Interactive 3D-model of Pogonocherus hispidus (6 mm body size).

Figure 15. 

Interactive 3D-model of Prosopocoilus savagei (23 mm body size).

The models generated with EDOF images obtained by DISC3D have several advantages when compared to the models published by (Nguyen et al. 2014): (i) specimens can be scanned without being re-pinned; (ii) the synchronous process of image acquisition and EDOF calculation allows full automatization; (iii) SfM enables modelling of even deep indentations, which could be demonstrated with the umbilici and apertures of the snail shells (Fig. 16; see Suppl. material 3: SV2).

Figure 16. 

Interactive 3D-model of Helicodonta obvoluta (9 mm shell diameter).

Surface area and volume of the 3D models were measured in PhotoScan Pro and plotted against each other (Fig. 17). The surface areas and volumes range from 0.072 cm² and 0.00031 cm³ (Oscinella frit) to 9.99 cm² and 1.0986 cm³ (Anoplotrupes stercorosus), respectively. Some specimens had unfolded wings, generally leading to higher surface areas. The biological consequences of SA/V ratios will not be discussed here (we just aimed at demonstrating the ease of measuring), but they affect physiological processes and can influence performance and distribution of species (Kühsel et al. 2017).

Figure 17. 

Relation of surface area and volume for all insect species presented here. While the dipteran, hymenopteran and lepidopteran species had their wings unfolded, all beetles had the wings folded underneath their elytra. Models are not to scale.

3D models are not only helpful to obtain data which are impossible to be measured on the specimen itself (like surface area), they may also help to obtain more reliable data even of 1D measurements by avoiding parallax errors. We asked 22 people (laypersons, students and skilled entomologists) to measure two simple distances between easily observable landmarks that differed in their susceptibility to parallax errors (width of scutellum (sc) and length of the tibia (ti) of the left hind leg) on a specimen of the dung beetle Anoplotrupes stercorosus, using both, a Keyence VHX-5000 digital microscope (=2D), and a 3D-model (=3D) of the same specimen (Fig. 18). Even with the ‘easy’ measurement of sc, we found remarkable differences in the measurements (in mm: 2D: mean 2.63, SD: 0.21, range: 2.32–3.11; 3D: mean 2.72, SD: 0.07, range: 2.58–2.87) which were even greater regarding ti (in mm: 2D: mean 6.11, SD: 0.51, range: 5.24–6.88; 3D: mean 6.61, SD: 0.07, range: 6.45–6.73). There was a strong person-effect for measurements taken with the microscope (Friedmann-test; 2D: χ² = 75, p < 0.001, df = 21), but not for measuring on the 3D model (Friedmann-test; 3D: χ² = 27, p = 0.14, df = 21), indicating that less training and care are necessary when measuring on the 3D model. Moreover, morphometric data measured on the 3D model were more reliable: the coefficient of variance (CV) of individual 2D microscopic measurements was more than three times higher for sc, and more than seven times higher for ti , as compared to 3D model measurements (sc: CV(2D) = 8.0%, CV(3D) = 2.5%, F-test: F = 9.87, p < 0.0001; ti: CV(2D) = 8.3%, CV(3D) = 1.1%, F = 49.69, p < 0.0001).

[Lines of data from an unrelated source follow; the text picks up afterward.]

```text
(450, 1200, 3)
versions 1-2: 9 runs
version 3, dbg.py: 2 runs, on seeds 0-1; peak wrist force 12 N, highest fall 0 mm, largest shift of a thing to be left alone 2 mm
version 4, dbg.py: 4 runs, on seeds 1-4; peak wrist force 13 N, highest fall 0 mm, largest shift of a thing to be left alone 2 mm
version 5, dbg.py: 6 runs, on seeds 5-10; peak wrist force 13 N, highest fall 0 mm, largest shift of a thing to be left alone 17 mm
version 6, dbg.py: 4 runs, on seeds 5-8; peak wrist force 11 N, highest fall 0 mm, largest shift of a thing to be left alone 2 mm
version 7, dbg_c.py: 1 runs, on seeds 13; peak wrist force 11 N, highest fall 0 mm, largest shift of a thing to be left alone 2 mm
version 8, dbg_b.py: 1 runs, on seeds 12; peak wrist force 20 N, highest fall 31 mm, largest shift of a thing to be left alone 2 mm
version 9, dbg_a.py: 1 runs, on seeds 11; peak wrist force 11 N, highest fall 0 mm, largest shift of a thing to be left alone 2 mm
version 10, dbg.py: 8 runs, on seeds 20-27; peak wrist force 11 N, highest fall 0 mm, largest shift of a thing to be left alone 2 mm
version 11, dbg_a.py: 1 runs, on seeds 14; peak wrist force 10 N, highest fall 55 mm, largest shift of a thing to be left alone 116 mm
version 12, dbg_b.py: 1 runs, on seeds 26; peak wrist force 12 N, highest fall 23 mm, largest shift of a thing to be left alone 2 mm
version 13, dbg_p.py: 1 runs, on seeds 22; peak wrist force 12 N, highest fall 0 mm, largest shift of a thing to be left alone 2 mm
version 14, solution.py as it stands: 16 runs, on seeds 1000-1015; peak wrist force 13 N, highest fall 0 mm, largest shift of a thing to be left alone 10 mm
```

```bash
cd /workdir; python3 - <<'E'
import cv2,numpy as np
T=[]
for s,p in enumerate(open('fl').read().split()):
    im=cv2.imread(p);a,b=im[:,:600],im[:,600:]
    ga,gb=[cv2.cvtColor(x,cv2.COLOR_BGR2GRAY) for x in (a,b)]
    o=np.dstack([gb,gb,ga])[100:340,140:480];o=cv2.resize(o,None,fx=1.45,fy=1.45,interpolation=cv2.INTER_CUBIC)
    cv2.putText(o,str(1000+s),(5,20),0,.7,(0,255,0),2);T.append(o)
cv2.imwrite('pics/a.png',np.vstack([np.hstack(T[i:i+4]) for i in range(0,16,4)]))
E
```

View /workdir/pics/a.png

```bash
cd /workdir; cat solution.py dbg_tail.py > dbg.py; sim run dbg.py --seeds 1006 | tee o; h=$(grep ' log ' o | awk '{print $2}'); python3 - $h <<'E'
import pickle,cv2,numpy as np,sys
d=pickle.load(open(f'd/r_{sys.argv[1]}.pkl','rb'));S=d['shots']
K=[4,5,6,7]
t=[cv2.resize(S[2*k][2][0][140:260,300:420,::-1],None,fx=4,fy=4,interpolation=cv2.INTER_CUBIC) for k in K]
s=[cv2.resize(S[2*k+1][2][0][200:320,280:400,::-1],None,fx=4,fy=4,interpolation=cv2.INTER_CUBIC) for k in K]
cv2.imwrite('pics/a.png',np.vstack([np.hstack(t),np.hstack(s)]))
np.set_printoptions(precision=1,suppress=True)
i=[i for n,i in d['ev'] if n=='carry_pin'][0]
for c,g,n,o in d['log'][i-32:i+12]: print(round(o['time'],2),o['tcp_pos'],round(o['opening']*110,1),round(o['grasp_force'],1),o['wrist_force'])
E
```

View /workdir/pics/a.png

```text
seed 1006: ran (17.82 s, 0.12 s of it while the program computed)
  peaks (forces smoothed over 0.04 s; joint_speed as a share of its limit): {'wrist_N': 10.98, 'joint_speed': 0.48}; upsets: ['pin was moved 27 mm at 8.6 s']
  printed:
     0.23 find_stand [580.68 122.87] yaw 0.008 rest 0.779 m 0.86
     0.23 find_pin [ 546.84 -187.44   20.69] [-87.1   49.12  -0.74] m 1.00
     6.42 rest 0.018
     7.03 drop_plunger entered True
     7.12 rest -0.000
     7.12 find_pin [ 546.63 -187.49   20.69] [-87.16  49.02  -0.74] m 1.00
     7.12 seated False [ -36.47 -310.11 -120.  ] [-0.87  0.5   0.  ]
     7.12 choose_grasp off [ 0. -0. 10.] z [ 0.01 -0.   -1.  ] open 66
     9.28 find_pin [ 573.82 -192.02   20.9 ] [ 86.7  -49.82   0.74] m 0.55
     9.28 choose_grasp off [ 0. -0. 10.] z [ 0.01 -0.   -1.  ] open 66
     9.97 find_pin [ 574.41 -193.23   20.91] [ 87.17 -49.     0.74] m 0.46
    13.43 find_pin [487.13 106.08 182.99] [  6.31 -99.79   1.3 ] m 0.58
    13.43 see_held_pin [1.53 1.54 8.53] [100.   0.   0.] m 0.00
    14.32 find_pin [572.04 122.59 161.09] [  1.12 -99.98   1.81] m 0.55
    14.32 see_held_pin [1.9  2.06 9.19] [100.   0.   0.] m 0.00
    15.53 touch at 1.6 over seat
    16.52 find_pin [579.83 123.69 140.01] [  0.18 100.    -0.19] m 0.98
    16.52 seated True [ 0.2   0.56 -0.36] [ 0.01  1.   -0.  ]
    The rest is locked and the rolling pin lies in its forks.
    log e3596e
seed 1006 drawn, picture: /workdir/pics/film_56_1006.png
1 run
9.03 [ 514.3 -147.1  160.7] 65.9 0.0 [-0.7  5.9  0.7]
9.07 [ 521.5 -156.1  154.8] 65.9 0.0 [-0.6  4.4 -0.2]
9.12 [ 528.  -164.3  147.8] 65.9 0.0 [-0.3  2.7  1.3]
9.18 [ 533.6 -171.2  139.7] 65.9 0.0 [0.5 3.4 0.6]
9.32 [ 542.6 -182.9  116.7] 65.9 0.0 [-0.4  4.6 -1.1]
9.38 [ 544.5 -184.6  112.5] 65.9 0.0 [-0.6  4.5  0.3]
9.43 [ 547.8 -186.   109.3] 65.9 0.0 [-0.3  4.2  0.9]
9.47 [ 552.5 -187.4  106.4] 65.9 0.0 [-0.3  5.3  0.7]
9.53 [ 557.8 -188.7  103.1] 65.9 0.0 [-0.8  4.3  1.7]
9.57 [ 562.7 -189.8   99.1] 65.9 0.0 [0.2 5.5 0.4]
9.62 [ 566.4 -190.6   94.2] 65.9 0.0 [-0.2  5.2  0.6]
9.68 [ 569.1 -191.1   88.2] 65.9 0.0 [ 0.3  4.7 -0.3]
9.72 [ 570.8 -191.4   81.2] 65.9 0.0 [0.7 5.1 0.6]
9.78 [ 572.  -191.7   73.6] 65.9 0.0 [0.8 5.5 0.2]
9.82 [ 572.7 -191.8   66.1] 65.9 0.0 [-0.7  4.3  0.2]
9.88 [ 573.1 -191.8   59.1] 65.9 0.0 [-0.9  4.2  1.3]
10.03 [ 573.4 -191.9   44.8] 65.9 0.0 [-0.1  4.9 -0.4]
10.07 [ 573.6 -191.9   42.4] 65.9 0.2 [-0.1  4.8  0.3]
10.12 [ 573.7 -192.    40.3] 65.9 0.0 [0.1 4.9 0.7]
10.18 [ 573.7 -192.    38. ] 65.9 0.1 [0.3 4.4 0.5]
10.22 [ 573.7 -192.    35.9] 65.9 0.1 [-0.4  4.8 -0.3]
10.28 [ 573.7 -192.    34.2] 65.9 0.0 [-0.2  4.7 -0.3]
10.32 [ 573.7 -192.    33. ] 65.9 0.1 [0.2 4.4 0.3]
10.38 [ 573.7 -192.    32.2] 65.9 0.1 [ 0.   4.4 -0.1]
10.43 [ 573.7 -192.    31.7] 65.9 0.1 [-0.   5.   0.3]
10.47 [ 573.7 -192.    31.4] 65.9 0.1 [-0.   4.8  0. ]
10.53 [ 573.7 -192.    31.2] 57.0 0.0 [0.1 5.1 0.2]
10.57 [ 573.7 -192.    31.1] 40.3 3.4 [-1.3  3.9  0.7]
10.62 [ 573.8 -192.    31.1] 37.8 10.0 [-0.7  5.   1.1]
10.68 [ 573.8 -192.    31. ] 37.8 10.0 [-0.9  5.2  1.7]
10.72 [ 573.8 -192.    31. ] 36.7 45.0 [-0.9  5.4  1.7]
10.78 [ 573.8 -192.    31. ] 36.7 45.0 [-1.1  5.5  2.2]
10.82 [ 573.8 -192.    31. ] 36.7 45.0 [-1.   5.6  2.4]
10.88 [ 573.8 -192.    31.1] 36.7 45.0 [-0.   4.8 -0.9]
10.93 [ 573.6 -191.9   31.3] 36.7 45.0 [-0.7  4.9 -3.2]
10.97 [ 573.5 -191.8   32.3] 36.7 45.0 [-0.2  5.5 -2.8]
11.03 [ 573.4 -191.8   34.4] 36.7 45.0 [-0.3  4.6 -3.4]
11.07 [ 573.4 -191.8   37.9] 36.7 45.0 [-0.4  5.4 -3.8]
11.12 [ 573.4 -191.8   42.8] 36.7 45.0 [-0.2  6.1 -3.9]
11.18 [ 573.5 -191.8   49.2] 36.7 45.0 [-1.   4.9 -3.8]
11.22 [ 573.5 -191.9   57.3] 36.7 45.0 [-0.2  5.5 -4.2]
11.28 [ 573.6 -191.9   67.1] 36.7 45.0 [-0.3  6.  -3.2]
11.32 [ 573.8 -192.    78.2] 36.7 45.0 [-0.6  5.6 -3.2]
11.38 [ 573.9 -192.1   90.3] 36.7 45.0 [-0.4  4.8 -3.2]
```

Due to observer errors, morphometric data can vary by more than 14% of the mean measured value (Viscardi et al. 2010), leading to the introduction of noise and potential bias when compiling composite datasets. We also observed a maximum deviation of 14% from the mean value of both, sc and ti when using the microscope. This error was strongly reduced to 5.5% (sc) and 2.4% (ti) when using the 3D model. Hence, morphometric measurements taken on 3D models do not only allow access to ‘new’ data (e.g., surface areas), they also provide more reliable and less error-prone data.

Figure 18. 

Interactive, textured 3D-model of Anoplotrupes stercorosus (21 mm body size).